İşte bu mecmuanın Nisan 1927 sayısının kapak konusu zamanın şöhretli isimlerine “Ahirete inanıyor musunuz?” şeklindeki tek soruluk anket üzerindedir. Aslından fikir ısmarlama ve yukarılarda bir yerlerden sipariştir.
Uygulama, cumhuriyetin ilk dönemlerinde sözde düşünce hürriyetinin zemininde sivil yayın faaliyeti görünümündedir. Daha sonra bu anket sorularının bir de “Ahiret var mıdır?” şeklindedir. Bu anket ve cevaplarından oluşan ve dergi fasiküllerinde “Din serisi” adında dinsizlik fikirlerinin işlendiği güya dini külliyat olarak yayınlanmıştır.
Tam bu dönemde Bediüzzaman’ın Barla’da Şamlı Hafız Tevfike “Yaz Şamlıı!!!“ diye karşı dağlarda yankı yapan haykırışı ile yazdırdığı Onuncu Söz’ün telifi aynı dönemdir. (2)
Ahiret Var mıdır? 1927 Din niçin ölüyor? 1927
Bediüzzaman Said Nursi bu planlar ve tedbirler alınırken Van’daki inzivagahından alınarak 1926 yılında Burdur’a sürgün edilir. Yapılan planların farkında olduğundan burada hemen Nur’un ilk kapısı isimli eserini neşreder. Akabinde 1 Mart 1927 tarihinde bu defa Barla’ya sürülür.
Kendisi Barla’da iken Risale-i Nurların neşir hizmetleri başlar ve ilk eser olan Onuncu Söz diğer adı ile Haşir Risalesini 1928 yılında İstanbul’da bastırır. Kuş uçmaz kervan geçmez bir belde de devletin dini eğitimi kaldırma teşebbüslerine bütün imkânsızlıklara rağmen karşılık verir. Eğitim komisyonlarında alınan ahiret inancını kaldırma kararlarına karşı Haşir risalesini mecliste dağıttırır.

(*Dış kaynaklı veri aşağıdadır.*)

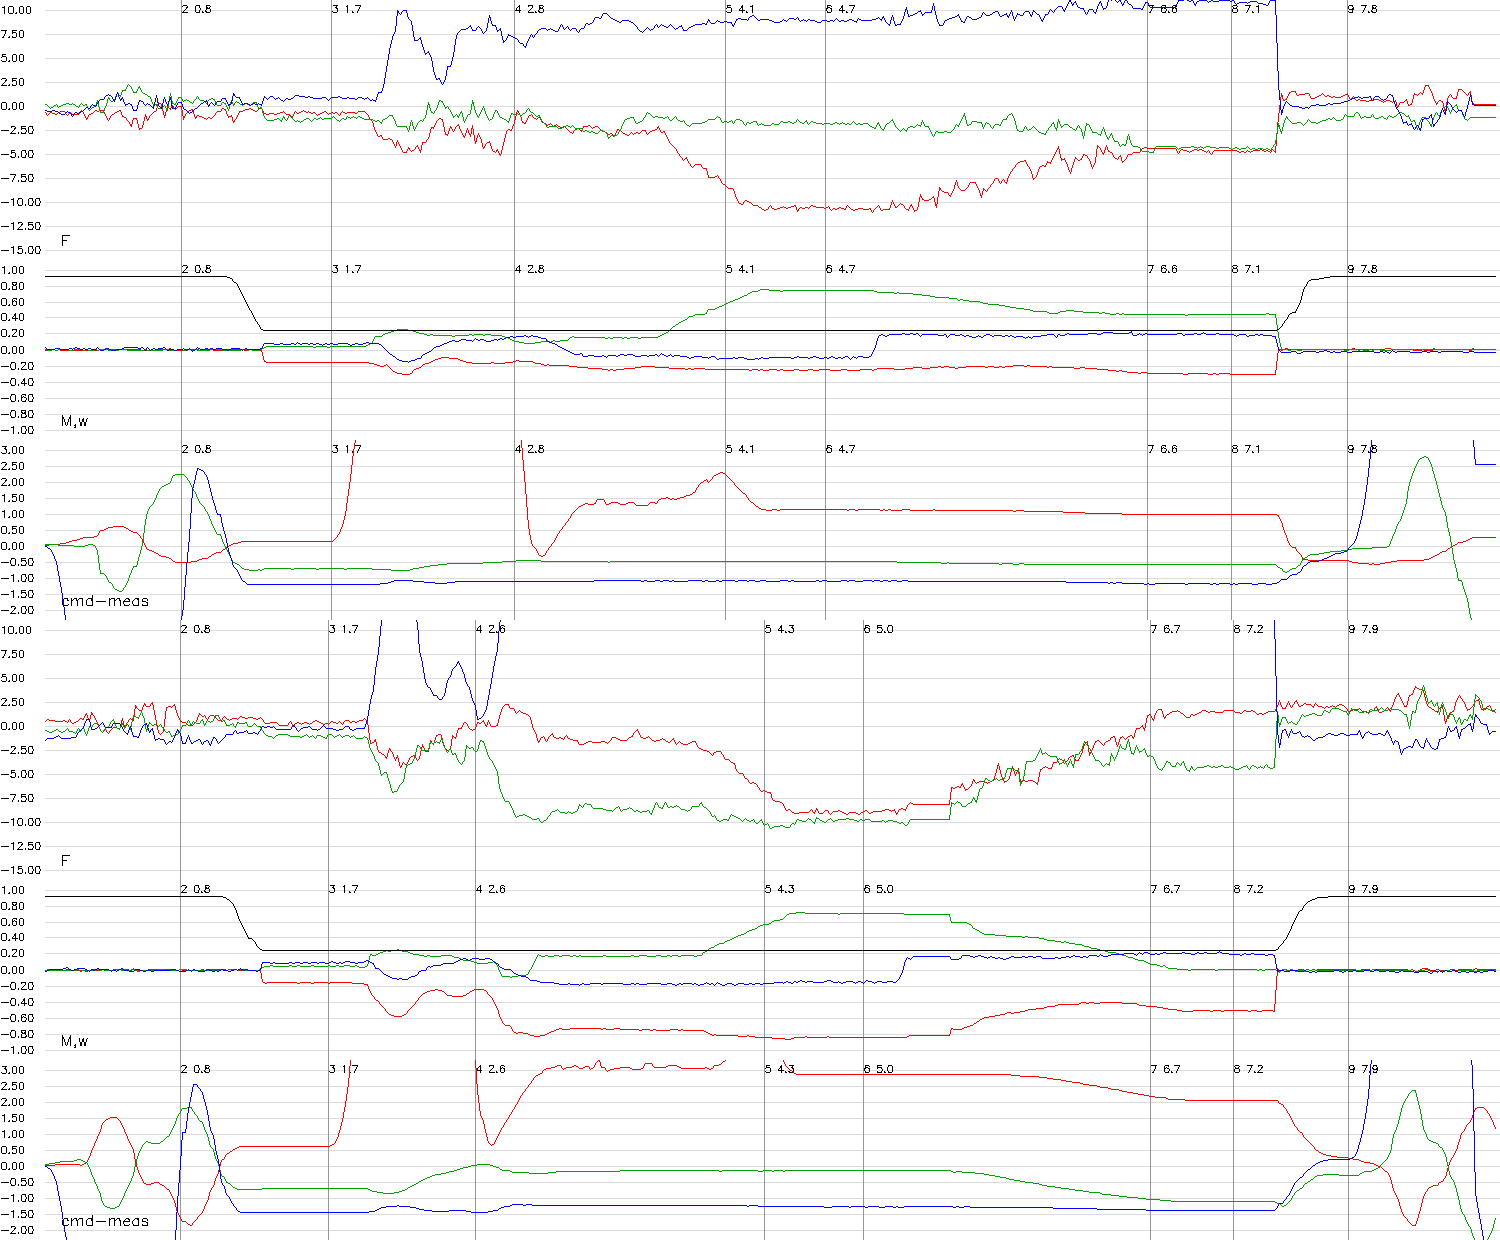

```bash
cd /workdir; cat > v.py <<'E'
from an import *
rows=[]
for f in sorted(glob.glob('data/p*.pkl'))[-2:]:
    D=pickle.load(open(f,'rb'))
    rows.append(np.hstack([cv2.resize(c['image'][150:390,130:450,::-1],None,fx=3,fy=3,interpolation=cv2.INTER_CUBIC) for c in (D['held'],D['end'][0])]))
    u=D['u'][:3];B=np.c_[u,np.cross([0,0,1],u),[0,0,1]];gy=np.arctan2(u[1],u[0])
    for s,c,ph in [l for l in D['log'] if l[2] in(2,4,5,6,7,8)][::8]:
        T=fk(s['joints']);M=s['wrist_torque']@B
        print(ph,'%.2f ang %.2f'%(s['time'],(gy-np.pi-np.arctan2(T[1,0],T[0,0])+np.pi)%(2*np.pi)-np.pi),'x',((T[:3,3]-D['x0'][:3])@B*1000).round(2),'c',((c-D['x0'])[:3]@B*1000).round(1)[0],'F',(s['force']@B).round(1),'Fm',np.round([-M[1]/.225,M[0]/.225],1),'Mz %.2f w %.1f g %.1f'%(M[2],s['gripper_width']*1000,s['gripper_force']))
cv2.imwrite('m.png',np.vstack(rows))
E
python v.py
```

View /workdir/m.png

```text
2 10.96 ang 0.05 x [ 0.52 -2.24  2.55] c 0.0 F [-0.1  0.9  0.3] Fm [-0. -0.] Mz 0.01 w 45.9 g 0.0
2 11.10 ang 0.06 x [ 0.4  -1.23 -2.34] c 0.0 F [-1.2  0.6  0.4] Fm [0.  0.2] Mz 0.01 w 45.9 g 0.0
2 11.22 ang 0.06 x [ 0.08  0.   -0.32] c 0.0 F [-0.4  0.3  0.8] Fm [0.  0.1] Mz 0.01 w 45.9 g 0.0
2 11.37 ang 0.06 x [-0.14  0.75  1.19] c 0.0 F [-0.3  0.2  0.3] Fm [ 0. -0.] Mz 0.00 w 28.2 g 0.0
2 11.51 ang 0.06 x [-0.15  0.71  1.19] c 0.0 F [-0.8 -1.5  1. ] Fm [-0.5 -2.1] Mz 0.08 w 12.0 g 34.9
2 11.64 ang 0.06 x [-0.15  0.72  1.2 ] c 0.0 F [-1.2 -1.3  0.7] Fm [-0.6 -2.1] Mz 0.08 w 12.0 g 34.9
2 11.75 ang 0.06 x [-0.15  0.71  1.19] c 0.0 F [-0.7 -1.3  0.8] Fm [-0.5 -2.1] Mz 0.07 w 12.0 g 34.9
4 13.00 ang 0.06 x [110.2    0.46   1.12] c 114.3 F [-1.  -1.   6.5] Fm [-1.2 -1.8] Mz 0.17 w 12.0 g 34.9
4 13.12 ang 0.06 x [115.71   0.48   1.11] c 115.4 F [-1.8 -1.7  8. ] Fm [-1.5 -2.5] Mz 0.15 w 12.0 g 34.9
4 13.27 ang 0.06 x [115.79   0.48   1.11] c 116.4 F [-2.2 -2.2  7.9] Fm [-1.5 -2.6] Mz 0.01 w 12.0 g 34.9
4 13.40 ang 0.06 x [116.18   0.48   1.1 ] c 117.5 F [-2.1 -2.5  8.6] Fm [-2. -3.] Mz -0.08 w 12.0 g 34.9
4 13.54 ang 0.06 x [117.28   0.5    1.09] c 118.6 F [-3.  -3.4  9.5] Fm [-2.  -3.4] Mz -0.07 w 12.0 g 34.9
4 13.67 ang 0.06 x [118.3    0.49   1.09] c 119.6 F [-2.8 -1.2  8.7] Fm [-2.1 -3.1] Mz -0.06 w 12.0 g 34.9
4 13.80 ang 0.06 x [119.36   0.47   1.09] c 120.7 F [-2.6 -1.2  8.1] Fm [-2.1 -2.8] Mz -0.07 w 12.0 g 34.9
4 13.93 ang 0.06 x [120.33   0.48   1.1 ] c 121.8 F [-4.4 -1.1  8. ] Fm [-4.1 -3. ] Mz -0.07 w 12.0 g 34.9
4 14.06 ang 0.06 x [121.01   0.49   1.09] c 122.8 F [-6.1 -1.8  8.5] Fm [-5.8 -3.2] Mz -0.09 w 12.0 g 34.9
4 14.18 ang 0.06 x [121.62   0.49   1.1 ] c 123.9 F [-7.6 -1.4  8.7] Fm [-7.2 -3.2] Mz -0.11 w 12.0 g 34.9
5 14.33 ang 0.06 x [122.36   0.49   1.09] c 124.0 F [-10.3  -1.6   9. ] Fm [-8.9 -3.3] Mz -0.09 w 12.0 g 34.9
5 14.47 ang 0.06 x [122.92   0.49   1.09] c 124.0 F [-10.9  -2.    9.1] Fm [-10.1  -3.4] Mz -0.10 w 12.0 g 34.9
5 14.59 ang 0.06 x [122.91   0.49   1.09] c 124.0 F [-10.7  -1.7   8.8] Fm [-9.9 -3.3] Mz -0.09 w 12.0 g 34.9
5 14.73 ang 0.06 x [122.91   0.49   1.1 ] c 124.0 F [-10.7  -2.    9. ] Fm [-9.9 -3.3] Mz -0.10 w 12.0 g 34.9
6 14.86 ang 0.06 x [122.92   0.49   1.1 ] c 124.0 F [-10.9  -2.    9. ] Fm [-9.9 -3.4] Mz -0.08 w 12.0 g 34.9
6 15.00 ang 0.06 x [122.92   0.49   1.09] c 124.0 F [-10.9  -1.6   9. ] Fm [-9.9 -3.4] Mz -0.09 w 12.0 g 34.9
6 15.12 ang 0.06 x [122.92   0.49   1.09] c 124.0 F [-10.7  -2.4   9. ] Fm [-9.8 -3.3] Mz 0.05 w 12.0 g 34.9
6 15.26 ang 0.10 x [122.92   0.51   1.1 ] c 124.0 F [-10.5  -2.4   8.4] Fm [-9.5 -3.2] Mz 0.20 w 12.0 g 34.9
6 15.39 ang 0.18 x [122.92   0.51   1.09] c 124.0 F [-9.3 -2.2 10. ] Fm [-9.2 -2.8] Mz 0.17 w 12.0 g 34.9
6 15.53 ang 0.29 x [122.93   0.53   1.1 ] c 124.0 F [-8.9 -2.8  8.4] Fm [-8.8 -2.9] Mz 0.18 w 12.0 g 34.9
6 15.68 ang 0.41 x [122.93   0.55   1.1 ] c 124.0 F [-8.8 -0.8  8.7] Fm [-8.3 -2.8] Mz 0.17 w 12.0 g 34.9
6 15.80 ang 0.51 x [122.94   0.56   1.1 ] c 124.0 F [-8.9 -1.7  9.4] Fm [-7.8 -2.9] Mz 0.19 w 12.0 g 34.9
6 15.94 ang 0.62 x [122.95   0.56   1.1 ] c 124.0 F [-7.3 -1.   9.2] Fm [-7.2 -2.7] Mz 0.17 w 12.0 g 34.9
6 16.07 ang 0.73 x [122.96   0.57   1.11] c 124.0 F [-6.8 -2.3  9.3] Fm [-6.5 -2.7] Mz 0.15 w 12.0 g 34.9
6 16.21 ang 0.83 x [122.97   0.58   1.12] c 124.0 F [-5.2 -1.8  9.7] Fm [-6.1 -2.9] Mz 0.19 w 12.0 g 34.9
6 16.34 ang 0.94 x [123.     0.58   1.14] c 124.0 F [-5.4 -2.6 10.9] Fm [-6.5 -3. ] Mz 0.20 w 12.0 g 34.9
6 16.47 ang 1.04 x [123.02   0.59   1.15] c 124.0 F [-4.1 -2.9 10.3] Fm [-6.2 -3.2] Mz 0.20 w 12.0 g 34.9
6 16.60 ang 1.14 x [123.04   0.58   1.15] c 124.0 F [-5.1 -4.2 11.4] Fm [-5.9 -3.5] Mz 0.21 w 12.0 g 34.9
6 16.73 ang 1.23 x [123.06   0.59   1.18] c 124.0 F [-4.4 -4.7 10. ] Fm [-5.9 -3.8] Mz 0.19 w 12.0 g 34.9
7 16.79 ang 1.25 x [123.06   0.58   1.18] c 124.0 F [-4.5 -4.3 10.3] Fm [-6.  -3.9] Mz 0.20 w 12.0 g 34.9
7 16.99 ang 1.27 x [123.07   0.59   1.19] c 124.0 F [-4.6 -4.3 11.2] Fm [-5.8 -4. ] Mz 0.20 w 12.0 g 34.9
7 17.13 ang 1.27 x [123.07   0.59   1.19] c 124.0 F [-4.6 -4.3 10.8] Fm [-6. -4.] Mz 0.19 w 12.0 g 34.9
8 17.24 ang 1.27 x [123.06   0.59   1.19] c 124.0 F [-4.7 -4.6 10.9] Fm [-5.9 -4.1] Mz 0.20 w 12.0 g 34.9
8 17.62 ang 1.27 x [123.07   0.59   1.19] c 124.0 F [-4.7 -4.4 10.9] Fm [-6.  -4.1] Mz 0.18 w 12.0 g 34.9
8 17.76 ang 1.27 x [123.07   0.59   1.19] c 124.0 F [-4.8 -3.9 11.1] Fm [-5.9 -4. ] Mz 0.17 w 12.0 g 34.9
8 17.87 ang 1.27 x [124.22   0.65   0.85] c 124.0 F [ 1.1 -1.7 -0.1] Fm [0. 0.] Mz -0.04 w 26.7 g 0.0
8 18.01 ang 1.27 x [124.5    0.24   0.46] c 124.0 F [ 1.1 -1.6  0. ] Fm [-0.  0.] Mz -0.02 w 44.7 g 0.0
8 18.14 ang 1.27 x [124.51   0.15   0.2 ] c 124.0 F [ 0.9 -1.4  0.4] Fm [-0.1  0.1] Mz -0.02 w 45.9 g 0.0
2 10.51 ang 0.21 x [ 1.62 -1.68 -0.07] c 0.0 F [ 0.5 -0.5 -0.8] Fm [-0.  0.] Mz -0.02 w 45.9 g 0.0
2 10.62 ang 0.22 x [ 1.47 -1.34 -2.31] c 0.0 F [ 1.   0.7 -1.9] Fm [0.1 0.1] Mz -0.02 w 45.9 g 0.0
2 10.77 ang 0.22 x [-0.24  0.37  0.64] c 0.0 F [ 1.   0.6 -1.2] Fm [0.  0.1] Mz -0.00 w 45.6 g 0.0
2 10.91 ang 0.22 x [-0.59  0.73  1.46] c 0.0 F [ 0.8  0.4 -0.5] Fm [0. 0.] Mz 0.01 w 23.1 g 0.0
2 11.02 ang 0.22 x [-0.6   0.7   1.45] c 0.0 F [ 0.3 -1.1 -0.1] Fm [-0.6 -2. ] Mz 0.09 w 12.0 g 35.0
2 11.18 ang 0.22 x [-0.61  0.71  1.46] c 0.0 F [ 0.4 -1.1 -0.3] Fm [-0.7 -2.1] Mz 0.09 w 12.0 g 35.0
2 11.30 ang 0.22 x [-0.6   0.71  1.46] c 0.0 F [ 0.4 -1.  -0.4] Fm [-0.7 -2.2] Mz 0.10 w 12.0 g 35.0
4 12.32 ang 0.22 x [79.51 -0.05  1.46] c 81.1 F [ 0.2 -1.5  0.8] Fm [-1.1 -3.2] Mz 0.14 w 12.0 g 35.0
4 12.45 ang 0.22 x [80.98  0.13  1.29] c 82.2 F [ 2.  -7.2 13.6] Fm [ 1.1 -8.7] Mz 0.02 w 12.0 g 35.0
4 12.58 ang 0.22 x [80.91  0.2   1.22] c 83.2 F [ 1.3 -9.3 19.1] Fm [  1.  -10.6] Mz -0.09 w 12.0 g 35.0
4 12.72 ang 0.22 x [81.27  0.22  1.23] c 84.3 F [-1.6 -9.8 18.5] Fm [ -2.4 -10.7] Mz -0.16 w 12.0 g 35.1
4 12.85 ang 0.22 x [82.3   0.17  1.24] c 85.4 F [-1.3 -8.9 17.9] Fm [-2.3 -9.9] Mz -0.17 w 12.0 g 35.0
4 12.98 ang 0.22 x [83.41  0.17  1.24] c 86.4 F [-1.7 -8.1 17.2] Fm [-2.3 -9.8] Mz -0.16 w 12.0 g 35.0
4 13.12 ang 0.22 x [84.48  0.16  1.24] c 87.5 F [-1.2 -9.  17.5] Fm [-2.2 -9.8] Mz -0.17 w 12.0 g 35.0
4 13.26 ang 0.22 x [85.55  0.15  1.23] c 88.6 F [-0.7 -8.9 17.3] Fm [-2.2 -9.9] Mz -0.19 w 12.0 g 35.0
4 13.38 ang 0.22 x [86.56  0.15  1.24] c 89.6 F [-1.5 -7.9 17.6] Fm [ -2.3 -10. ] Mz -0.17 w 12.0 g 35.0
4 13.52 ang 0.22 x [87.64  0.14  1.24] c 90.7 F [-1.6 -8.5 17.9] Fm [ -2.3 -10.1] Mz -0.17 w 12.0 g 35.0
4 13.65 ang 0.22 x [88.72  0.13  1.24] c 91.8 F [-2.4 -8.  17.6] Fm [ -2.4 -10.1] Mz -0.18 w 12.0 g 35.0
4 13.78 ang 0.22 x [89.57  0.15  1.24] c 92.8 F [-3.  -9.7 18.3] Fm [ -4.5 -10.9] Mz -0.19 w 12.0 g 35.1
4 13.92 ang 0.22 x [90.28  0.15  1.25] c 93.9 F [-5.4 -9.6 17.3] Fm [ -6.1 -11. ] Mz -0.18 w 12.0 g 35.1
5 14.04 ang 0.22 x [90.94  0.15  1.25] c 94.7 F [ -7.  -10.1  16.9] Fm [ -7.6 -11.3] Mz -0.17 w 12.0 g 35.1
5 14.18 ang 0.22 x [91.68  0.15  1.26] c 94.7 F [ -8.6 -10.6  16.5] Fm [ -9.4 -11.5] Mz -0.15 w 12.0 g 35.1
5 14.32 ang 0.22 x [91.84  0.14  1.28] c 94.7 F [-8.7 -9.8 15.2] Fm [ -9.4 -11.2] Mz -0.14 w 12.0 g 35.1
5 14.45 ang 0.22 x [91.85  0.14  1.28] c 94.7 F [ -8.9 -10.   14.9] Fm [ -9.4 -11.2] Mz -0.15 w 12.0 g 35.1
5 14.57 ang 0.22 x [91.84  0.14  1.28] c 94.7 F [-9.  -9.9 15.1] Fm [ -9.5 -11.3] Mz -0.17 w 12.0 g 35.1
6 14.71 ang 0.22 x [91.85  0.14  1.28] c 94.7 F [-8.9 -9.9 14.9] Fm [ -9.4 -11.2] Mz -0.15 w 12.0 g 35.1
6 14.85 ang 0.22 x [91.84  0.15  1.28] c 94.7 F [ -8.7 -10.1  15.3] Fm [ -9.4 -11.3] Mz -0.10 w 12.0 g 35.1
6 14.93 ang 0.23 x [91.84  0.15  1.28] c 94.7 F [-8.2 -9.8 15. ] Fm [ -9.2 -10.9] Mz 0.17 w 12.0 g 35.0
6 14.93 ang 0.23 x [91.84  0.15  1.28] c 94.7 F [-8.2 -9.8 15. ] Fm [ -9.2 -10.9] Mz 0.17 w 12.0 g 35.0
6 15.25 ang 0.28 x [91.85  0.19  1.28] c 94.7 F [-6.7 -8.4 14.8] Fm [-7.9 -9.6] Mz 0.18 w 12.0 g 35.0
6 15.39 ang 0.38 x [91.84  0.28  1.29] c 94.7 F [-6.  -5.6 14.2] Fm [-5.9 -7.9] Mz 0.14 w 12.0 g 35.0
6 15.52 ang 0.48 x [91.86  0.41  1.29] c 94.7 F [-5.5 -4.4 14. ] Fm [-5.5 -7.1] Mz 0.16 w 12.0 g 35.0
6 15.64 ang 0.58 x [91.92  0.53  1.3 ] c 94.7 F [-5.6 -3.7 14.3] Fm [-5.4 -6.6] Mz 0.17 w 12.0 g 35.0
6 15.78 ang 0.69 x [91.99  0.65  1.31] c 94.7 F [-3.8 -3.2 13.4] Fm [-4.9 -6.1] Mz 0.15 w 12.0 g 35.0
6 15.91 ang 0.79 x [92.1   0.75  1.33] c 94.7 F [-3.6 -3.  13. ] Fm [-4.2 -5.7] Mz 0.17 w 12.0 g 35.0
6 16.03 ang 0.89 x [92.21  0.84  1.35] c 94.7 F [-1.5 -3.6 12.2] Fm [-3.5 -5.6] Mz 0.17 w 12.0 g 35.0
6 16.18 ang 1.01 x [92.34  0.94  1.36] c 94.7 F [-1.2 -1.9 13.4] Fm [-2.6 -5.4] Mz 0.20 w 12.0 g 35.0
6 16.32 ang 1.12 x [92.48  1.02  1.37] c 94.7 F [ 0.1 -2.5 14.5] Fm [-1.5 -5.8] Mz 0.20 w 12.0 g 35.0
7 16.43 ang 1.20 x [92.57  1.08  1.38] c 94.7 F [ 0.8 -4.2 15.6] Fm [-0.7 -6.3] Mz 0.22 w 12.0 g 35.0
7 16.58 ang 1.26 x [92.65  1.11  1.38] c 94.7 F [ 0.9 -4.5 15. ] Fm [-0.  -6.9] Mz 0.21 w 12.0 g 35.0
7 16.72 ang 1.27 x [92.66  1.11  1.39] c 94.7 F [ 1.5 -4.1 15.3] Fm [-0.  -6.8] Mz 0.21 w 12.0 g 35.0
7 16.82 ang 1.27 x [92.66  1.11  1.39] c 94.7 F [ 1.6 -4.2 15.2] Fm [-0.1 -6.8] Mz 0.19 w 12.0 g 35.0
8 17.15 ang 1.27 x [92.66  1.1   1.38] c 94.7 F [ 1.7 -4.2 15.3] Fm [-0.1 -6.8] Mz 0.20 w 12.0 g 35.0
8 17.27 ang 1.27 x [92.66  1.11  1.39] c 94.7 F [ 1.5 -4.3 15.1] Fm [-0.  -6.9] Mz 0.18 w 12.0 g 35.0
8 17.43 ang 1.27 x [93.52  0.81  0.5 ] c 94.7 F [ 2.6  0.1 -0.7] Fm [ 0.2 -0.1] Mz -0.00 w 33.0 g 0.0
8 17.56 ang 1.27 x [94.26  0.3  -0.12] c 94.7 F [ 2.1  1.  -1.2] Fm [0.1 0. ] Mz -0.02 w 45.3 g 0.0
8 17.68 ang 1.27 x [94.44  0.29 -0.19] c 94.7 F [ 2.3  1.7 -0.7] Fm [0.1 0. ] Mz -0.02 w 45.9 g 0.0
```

Onuncu Söz Haşir Risalesi 1928
Latin harflerinin kabulünün ardından Millet mektepleri kurularak halkın mecburiyetle dört aylık eğitim sürecinden geçirilmesi planlanmıştır. Aynı tarihlerde Risale-i Nur telifi devam ederken Nur mektepleri ile hem kur’an harfleri korunmuş, hem de din eğitiminin yasaklanmasından dolayı iman hizmeti yurdun her tarafına yayılmıştır. Binlerce el yazması risale Nur postacıları tarafından yayan olarak köyden köye ilden ile elden ulaştırılmıştır. Devletin bütün engellemelerine rağmen yirmi üç senede telifi tamamlanan iman merkezli bu eserler milyonlara ulaştırılmıştır.